Аббат Никифор уходил, задумчиво покачивая головой.
— Скверная критская школа, — бормотал он. — Давно пора пресечь их деятельность. Ах, боже, какая ересь… этот Папанастасий… и Пападианос… У них не картины, а идолы, проклятые идолы… — выкрикивал Никифор, взмахивая больными руками. — Да, да… идолы…
1936
Офир[66]
© Перевод Н. Аросевой
На площади Св. Марка вряд ли кто оглянулся, когда стражники вели старика к дожу. Старик был оборван и грязен, и можно было подумать, что это какой-нибудь портовый воришка.

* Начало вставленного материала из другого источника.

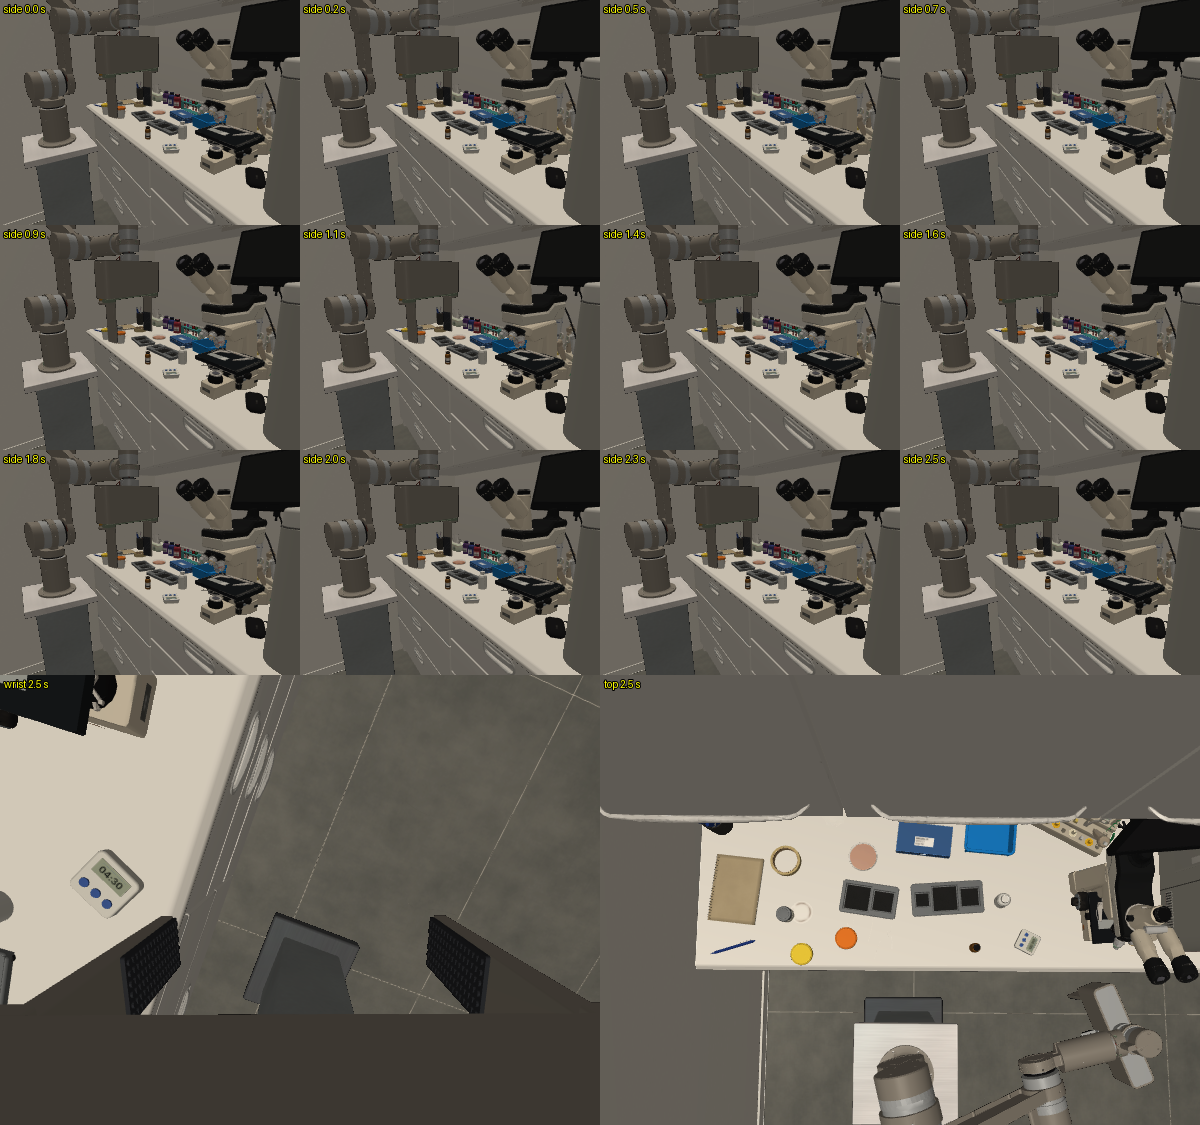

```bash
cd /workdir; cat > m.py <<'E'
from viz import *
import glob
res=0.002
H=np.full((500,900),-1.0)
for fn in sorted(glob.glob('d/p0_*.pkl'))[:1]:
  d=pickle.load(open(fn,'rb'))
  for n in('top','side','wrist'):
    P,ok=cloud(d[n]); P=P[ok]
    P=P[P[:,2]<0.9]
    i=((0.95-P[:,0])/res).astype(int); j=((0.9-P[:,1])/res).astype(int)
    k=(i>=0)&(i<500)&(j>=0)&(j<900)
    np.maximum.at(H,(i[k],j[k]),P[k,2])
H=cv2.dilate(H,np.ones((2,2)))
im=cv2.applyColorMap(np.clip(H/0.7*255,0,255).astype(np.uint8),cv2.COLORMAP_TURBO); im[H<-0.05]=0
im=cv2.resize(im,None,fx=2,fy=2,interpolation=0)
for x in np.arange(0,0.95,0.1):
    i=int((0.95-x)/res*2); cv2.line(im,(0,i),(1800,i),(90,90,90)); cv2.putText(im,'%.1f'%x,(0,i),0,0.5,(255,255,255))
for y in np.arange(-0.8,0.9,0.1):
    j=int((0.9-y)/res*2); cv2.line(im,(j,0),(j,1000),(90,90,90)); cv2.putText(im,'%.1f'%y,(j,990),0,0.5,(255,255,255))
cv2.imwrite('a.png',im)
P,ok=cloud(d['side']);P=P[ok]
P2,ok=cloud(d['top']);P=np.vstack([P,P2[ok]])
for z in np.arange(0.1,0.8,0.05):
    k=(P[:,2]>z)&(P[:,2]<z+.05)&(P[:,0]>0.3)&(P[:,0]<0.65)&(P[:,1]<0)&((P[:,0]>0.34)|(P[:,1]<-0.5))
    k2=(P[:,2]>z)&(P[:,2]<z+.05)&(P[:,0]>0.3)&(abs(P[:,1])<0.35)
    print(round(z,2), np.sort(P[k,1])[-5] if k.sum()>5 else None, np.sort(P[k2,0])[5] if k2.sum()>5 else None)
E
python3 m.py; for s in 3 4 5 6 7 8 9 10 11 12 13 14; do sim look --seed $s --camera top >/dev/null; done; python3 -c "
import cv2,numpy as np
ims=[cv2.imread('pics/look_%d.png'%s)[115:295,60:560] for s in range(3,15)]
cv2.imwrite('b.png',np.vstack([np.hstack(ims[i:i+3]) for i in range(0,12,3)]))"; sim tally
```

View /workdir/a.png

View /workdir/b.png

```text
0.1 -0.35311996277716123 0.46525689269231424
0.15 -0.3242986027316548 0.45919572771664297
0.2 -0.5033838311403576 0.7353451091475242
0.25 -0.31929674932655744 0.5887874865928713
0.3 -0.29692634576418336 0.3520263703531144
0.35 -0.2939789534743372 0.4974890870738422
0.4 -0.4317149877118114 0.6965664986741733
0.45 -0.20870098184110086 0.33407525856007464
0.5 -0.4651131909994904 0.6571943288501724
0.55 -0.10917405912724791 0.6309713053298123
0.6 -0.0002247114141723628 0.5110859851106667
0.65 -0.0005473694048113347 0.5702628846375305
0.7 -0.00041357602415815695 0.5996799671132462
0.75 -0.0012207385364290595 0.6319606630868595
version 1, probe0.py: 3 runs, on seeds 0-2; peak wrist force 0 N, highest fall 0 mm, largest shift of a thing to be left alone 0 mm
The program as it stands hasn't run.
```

— Этот человек, — доложил podesta vicegerente[67], остановившись перед троном дожа, — заявляет, что зовут его Джованни Фиальго и что он купец из Лиссабона; он утверждает, будто был владельцем судна и его со всем экипажем и грузом захватили в плен алжирские пираты; далее он показывает, что ему удалось бежать с галеры и что он может оказать большую услугу Венецианской республике, а какую именно — он может сообщить лишь самому его милости дожу.
Старый дож пристально разглядывал взлохмаченного старика своими птичьими глазками.
— Итак, — молвил он наконец, — ты говоришь, что работал на галере?
Схваченный вместо ответа обнажил грязные щиколотки; они опухли от оков.
— А на спине, — добавил он, — сплошные шрамы, ваша милость. Если желаете, я покажу вам…
— Нет, нет, — поспешно отказался дож. — Не надо. Что хотел ты поведать нам?
Оборванный старик поднял голову.
— Дайте мне судно, ваша милость, — ясным голосом проговорил он, — и я приведу его в Офир, страну золота.
— В Офир… — пробормотал дож. — Ты нашел Офир?
— Нашел, — ответил старик, — пробыл там девять месяцев, ибо нужно было чинить корабль.
Дож переглянулся со своим ученым советником, епископом Порденонским.
— Где же находится Офир? — спросил он старого купца.
— В трех месяцах пути отсюда, — ответил тот. — Надо обогнуть Африку, а затем плыть на полночь.
Епископ Порденонский настороженно подался вперед.
— Разве Офир на берегу моря?
— Нет. Офир лежит в девяти днях пути от морского побережья и простирается вокруг великого озера, синего, как сапфир.
Епископ Порденонский слегка кивнул.
— Но как же вы попали в глубь страны? — спросил дож. — Говорят, Офир, отделяют от моря непроходимые горы и пустыни.
— Да, — сказал корабельщик Фиальго, — в Офир нет путей. Пустыня кишит львами, а горы — хрустальные и гладкие, как муранское стекло[68].